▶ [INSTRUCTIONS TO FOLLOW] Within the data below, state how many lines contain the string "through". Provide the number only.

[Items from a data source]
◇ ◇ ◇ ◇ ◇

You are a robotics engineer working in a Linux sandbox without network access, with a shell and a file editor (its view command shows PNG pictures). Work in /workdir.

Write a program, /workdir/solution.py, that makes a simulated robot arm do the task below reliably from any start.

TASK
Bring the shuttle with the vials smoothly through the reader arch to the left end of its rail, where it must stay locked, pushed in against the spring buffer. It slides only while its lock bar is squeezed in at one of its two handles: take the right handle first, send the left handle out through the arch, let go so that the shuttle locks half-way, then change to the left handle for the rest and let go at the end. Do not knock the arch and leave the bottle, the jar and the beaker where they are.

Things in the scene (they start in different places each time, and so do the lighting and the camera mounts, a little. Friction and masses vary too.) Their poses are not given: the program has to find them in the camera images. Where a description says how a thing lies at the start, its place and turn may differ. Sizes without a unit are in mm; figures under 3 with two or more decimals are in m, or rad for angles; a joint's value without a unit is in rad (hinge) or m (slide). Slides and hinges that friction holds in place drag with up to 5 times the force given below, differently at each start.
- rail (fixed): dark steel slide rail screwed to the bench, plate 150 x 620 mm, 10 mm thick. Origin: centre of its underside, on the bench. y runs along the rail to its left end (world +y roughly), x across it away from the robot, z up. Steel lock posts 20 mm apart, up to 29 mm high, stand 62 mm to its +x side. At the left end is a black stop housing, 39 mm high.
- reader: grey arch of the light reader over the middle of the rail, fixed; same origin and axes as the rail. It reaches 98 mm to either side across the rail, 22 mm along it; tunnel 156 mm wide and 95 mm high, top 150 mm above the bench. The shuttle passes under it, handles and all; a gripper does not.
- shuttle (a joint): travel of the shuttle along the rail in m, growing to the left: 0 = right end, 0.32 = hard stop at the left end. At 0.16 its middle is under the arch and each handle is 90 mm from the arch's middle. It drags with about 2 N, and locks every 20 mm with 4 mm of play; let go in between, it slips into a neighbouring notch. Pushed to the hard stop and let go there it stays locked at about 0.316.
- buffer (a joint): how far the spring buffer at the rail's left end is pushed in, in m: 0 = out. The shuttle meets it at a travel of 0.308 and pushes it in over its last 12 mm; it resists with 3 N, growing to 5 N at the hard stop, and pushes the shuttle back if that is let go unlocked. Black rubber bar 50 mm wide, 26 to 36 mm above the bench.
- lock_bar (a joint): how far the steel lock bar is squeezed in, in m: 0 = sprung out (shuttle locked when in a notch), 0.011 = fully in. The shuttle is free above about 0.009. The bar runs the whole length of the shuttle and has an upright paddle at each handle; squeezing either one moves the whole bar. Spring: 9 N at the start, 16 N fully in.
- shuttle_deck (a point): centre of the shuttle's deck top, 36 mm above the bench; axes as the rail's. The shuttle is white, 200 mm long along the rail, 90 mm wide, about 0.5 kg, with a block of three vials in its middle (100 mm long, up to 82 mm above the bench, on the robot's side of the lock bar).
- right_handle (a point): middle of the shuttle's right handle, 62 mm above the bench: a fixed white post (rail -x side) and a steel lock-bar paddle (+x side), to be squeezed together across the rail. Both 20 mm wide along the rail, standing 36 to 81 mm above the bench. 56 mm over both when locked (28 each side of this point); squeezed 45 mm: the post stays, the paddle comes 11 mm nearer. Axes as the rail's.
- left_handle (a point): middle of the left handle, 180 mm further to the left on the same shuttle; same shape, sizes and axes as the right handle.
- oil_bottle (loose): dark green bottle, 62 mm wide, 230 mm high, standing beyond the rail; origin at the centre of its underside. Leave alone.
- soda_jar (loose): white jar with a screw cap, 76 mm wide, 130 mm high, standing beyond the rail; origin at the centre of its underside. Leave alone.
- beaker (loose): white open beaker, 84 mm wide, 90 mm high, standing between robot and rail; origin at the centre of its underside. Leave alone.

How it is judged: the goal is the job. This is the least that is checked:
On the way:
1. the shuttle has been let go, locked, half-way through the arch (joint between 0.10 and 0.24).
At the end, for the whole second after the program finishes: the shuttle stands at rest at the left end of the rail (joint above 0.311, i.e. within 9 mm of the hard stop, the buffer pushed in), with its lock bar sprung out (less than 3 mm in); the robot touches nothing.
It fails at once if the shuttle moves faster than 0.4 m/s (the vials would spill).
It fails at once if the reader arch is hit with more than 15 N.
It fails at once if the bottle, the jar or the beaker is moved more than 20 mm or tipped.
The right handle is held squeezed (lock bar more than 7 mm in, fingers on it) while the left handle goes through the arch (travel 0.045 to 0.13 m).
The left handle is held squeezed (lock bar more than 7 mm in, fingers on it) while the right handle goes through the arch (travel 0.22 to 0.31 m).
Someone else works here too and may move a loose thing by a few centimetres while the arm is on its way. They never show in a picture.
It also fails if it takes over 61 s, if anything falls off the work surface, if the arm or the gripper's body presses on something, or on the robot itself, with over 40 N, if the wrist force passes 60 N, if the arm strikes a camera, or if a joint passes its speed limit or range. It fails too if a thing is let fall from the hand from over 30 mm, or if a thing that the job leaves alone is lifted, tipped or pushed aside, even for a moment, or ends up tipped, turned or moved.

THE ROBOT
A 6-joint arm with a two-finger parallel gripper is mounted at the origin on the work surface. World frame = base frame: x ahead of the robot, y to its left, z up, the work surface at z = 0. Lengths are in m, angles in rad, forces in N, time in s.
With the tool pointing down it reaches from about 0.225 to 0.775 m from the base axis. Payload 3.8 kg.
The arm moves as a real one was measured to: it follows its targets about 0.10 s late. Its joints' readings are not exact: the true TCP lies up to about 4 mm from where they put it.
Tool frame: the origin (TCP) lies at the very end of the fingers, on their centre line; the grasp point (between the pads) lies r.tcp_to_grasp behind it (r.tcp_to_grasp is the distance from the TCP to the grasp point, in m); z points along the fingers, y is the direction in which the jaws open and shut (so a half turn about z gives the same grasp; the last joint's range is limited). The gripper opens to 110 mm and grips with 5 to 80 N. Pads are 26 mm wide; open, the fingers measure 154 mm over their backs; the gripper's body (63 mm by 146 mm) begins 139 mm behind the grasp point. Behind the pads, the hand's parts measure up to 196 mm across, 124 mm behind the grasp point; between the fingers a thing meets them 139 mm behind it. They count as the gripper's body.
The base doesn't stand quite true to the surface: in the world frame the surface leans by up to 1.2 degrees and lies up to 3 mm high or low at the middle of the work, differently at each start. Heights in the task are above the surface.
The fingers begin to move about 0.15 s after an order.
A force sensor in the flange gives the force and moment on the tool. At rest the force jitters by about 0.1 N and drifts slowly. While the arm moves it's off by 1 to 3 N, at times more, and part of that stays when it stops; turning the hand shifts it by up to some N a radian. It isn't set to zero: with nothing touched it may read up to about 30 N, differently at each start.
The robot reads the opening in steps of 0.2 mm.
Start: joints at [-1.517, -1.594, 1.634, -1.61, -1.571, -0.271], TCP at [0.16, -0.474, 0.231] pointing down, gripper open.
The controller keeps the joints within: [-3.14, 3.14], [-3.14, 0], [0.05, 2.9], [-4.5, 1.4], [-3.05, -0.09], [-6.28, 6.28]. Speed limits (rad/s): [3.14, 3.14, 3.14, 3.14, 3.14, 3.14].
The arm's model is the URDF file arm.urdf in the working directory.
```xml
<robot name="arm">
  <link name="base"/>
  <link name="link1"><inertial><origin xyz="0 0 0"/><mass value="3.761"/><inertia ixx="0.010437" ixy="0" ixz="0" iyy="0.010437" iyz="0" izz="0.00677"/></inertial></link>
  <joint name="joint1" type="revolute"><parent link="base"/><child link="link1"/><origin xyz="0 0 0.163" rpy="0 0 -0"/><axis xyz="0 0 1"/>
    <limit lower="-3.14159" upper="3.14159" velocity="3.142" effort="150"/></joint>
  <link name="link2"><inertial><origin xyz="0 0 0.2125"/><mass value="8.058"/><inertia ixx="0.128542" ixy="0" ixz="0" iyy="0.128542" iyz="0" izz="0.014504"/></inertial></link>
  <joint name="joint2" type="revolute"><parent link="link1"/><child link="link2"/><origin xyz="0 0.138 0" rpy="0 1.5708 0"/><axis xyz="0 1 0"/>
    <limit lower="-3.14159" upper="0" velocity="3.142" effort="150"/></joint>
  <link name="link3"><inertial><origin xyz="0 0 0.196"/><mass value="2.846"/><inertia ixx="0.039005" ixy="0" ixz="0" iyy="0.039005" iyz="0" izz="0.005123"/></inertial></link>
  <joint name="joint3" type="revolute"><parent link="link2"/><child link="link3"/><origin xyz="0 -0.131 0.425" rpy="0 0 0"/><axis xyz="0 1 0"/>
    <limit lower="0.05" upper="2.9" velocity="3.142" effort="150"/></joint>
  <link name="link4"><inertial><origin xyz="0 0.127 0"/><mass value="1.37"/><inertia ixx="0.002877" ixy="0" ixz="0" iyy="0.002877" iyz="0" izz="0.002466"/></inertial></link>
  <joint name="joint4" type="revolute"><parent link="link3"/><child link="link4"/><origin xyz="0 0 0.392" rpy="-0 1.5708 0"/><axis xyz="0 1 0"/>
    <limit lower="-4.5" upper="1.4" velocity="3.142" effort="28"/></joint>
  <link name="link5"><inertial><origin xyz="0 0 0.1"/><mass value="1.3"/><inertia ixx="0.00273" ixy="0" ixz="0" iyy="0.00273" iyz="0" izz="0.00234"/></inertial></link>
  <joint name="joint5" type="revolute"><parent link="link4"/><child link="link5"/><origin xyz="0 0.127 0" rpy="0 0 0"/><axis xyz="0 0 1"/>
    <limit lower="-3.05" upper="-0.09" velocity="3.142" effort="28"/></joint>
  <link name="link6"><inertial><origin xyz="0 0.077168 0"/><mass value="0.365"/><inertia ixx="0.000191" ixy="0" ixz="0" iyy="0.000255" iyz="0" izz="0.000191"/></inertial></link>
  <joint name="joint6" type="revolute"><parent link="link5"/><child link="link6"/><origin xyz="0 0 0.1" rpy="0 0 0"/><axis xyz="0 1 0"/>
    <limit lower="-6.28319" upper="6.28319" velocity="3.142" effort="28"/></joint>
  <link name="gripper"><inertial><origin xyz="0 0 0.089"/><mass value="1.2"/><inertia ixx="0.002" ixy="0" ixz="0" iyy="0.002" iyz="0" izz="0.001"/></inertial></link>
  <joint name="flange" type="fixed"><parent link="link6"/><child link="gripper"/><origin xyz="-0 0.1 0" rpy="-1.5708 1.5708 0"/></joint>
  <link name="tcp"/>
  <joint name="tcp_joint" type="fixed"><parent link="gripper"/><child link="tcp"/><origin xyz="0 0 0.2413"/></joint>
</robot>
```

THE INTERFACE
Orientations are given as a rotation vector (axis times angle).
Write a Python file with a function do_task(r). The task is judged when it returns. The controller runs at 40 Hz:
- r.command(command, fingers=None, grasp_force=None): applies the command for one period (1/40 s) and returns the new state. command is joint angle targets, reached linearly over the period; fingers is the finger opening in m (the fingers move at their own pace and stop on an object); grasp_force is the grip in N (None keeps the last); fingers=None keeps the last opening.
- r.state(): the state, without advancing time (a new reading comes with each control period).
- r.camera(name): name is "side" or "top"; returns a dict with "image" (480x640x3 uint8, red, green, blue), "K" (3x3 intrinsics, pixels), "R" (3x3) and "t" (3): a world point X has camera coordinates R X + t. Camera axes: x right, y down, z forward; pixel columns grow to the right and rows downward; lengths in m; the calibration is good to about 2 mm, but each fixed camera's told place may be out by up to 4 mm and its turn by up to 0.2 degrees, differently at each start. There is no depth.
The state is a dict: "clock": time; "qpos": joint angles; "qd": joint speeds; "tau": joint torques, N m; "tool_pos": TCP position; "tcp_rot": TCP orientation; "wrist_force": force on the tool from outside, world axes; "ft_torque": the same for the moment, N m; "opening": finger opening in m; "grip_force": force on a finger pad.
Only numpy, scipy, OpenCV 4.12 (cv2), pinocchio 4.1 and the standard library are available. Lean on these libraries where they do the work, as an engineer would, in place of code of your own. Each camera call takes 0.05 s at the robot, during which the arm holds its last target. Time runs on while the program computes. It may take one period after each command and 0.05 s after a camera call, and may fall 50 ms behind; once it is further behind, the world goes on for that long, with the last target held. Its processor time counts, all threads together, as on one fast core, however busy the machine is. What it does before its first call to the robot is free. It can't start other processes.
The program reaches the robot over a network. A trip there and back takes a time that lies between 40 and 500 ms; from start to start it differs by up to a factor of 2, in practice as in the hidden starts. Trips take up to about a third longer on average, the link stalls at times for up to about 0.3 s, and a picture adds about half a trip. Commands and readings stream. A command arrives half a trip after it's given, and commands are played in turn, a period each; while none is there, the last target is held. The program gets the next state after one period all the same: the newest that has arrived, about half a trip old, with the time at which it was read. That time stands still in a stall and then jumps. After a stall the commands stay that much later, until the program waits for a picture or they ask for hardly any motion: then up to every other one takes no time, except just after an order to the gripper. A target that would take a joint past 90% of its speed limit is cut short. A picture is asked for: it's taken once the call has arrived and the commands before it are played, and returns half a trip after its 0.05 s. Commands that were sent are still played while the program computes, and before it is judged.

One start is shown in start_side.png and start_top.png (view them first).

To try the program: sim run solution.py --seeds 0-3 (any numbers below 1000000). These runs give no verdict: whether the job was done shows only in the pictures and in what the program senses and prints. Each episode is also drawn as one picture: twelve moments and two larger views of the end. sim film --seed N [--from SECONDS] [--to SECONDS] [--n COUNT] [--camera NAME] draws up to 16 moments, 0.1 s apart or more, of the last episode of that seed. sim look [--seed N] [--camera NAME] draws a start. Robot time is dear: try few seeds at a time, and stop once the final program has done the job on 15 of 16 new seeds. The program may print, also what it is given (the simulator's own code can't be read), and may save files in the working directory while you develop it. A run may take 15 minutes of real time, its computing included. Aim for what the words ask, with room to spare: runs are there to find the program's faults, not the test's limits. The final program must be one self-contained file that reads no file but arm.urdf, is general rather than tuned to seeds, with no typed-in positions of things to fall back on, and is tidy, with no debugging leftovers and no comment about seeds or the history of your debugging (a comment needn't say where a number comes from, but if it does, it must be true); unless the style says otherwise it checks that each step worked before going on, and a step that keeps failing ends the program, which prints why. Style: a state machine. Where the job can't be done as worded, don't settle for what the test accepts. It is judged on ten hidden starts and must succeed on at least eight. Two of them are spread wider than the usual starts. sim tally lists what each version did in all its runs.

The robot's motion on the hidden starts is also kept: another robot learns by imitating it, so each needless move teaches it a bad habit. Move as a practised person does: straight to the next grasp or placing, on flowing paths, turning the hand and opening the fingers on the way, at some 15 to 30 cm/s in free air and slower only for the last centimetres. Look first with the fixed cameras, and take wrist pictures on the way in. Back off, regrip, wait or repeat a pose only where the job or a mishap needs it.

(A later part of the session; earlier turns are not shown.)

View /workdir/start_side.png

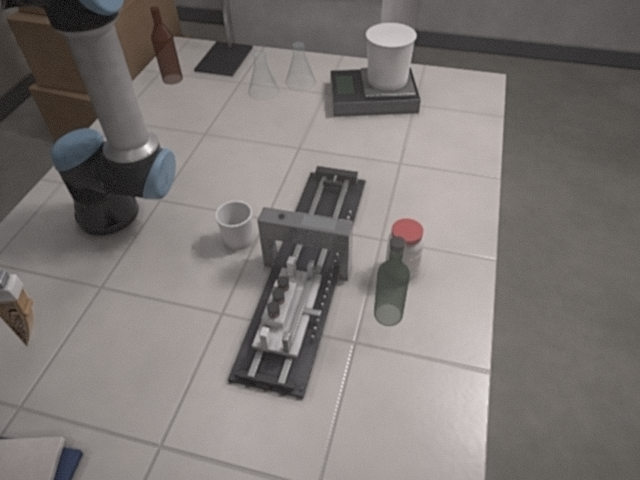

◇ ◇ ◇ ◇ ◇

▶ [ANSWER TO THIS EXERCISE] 4